Credit card processing is expensive. “Surcharging” allows merchants to recoup some of the cost by passing a fee to customers at the point of sale.
Some U.S. states, however, ban surcharging. One of those was Kansas before a U.S. District Court recently overturned the State of Kansas’s ban. Colorado, Massachusetts, and Connecticut are now the only states to prohibit surcharges.
In this post, I’ll explain surcharging. I’ll address the rules and the pros and cons for merchants wishing to apply surcharges as a way of recovering credit card processing fees.
Surcharges can be applied to card-present (in-store) and card-not-present (ecommerce) transactions. The surcharge is typically equal to the merchant’s card-processing fee, but it can be lower.
Say a customer pays for a $100 ecommerce purchase with a credit card. A typical processing fee for this transaction would be roughly $3.10. Applying a surcharge would allow the merchant to recoup the fee so that the customer pays $103.10 instead of $100.
Surcharging is far from perfect. It does not solve the problem of expensive processing. It just passes that fee to customers. Many will refuse to pay it.
Surcharging is common in certain industries, however, such as charities, colleges, and governmental entities.

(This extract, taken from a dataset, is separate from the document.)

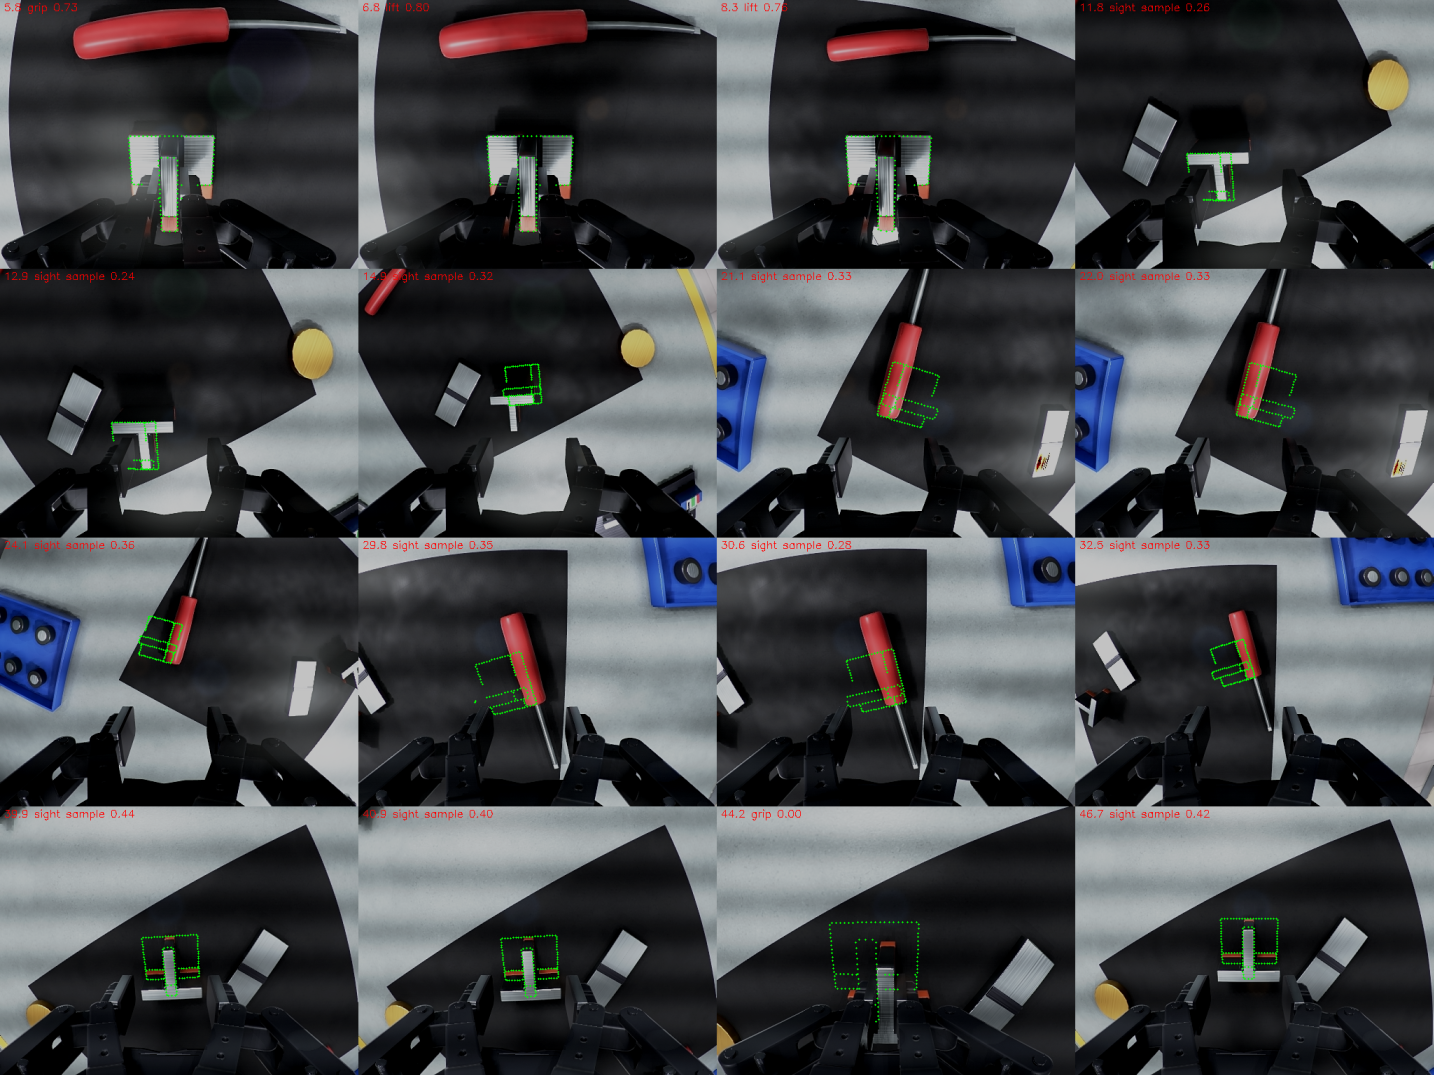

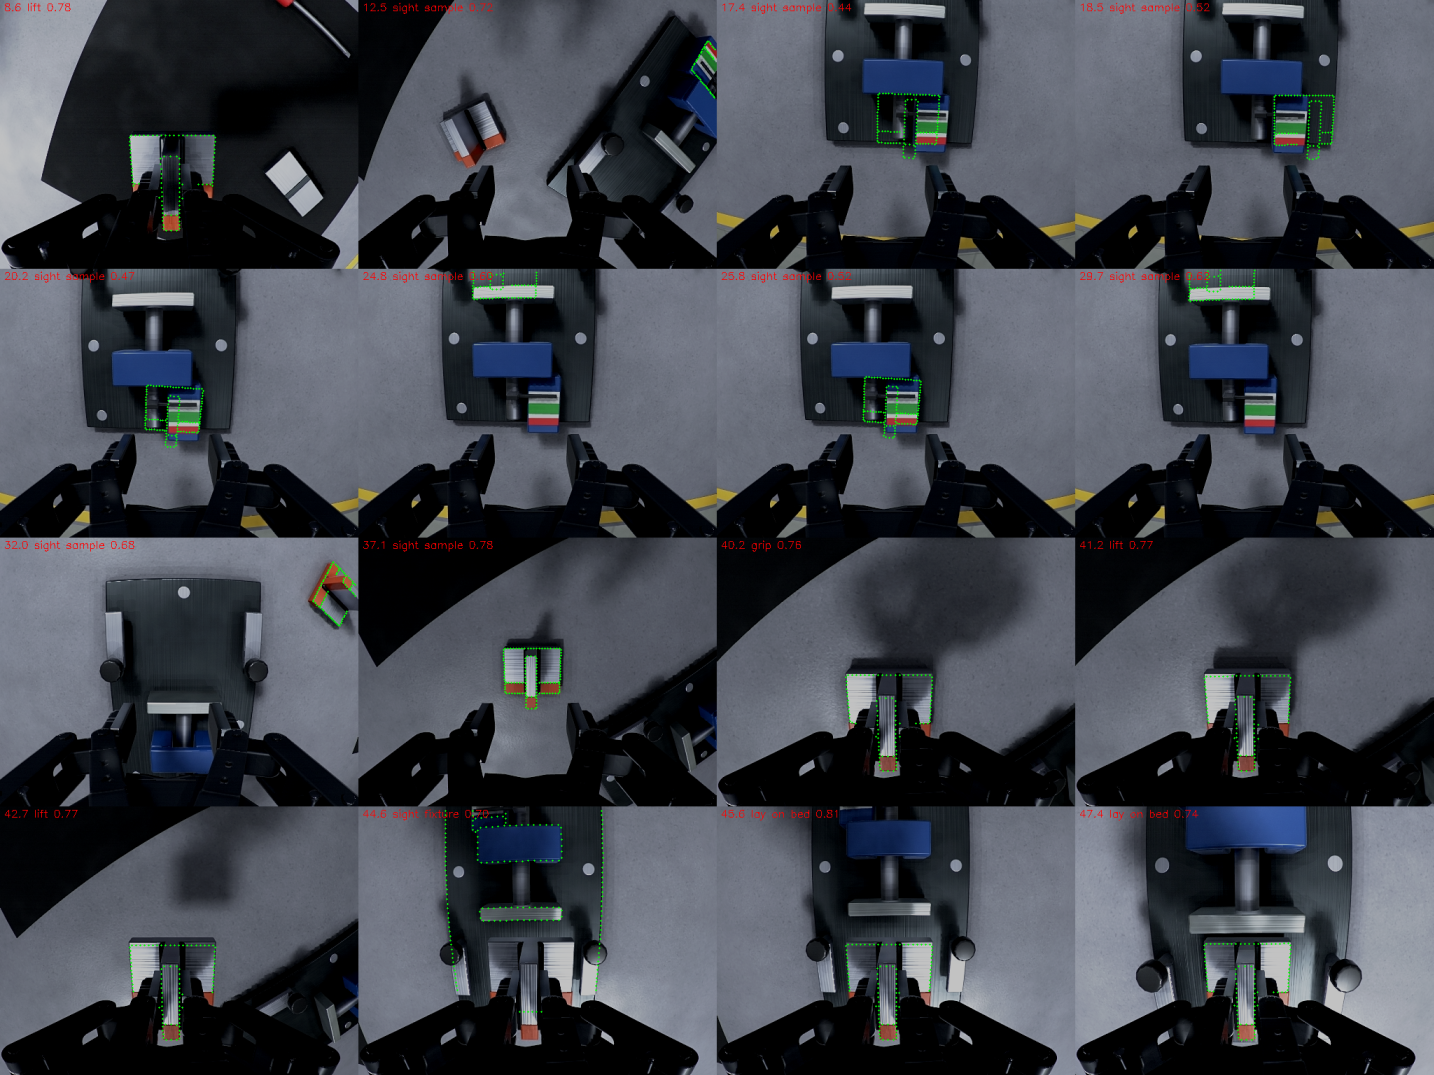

Surcharging is regulated by the card brands — Visa, Mastercard, American Express, and Discover. Businesses that do not comply with those rules violate their merchant-processing agreements and risk being expelled from the card networks. Moreover, surcharges can damage a merchant’s reputation as abuses are usually called out on social media!
Here is a summary of the card brands’ rules for surcharging.
- Inform the customer. Merchants must inform customers that surcharges may be levied. A note buried in the terms and conditions is not good enough. Physical stores must post clear signage at the store entrance and the point of sale. Ecommerce merchants must clearly identify and explain the surcharge and display it as a separate line item.
- Limit the amount. The surcharge must not exceed 4 percent of the purchase price.
- No profiting. A merchant cannot profit from a surcharge. The fee can cover the expense of processing but not more.
- Use a single transaction. The surcharge and the purchase must be processed in the same credit card transaction, not separate. Submitting separate transactions would confuse many customers when they receive their statements.
- Separate line items. The receipt must display the surcharge clearly and as a distinct line item.
- Credit cards only. Merchants cannot apply a surcharge to debit card transactions.
Merchants should weigh the benefit of recovering credit card fees against the possibility of losing customers and damaging the business’s reputation. An additional issue is the expense. Surcharges are not free. Merchant service providers generally charge a fee for the service.